Change the code to allow more time to read the data. 
This may be as simple as increasing the timeouts and receive to transmit delay times for the relevant periods. Ideally you’d also restructure the code to only read the CIR data and buffer it, perform the rest of the UWB operations and only then process and output the buffered CIR data.
would it be wrong if i set the initiator to read just the CIR while the responder will shows just distance measureaments?
No, there is no requirement to calculate or display the distance as long as any required replies are sent correctly.
Perfect, another question since i modified the code with your indication to not display Tn values in the Print of the CIR.

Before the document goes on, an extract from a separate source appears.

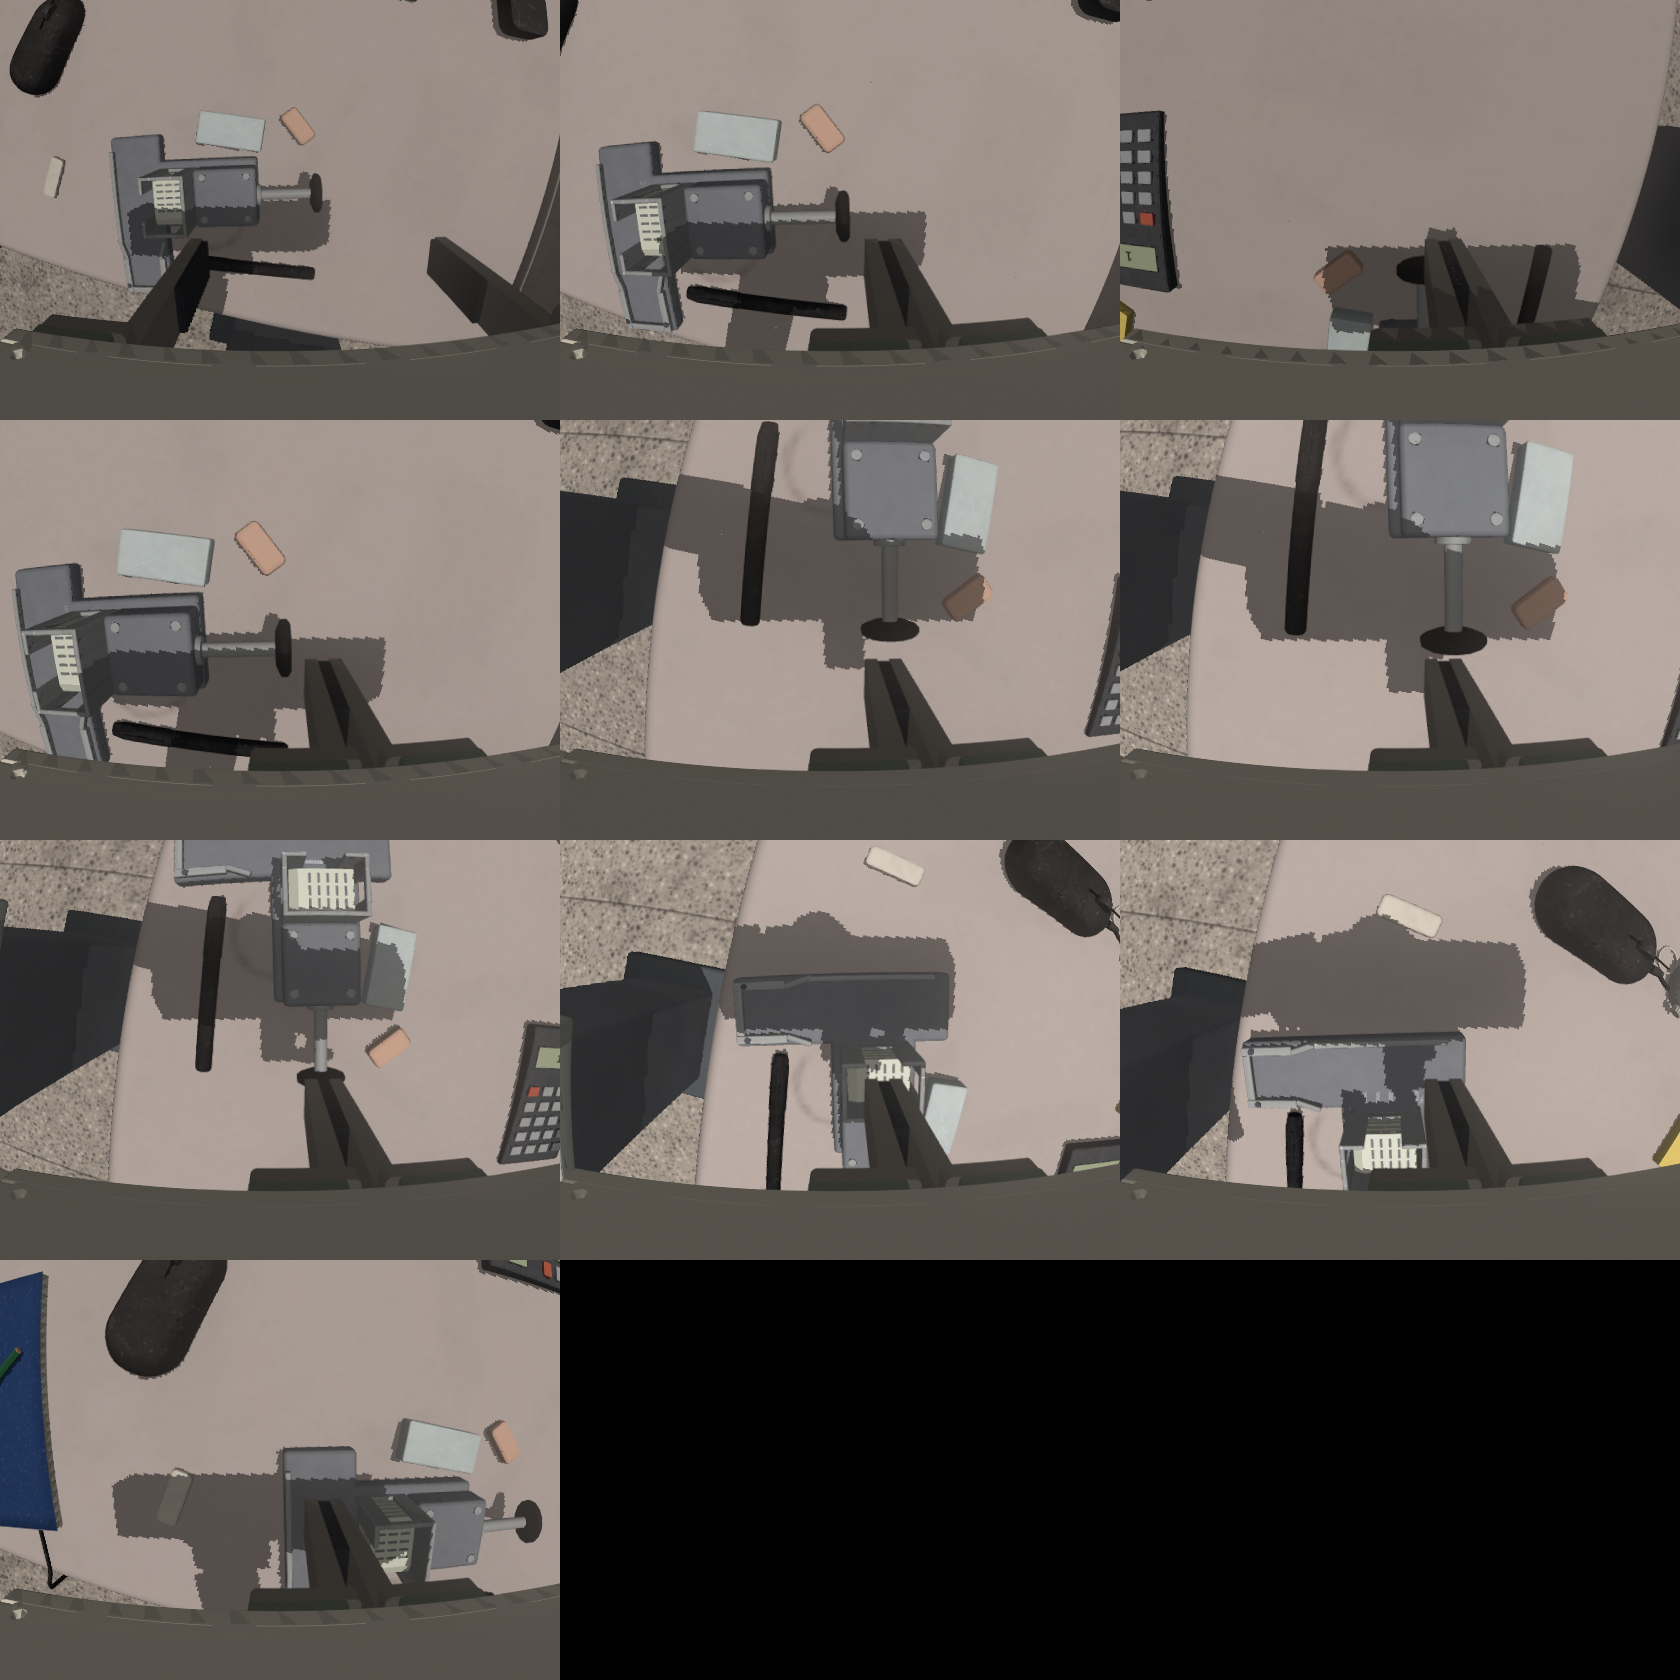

Sometimes it happens between all the CIR values that i have this:
CIR_real_values
1
n 7 n o n n I+
CIR_imag_values
14
{“Addr”:“0x0001”,“Status”:“Ok”“D_cm”:54
}
CIR_real_values
-6 54 76 -2 24 -2 19 18 -27 34 39 62 49 42 23 -7 42 40 25 -42 -38 -10 27 4 7 39 25 9 4 35 15 12 3 33 36 42 -13 -39 -14 20 19 32 17 21 5 60 4 3 -6 30 88 37 34 14 -18 5 28 34 18 0 -17 -4 19 29 21 9 29 -6 22 3 12 -1 6 24…
I’m worried about that n 7 n o n n I+
Do you have any suggest?
Do you still have the line:
reporter_instance.print(strcat(CIR_string_real, "\n"), 50);
in the code?
Because if you do that’s printing 50 characters out no matter how long the meaningful data is.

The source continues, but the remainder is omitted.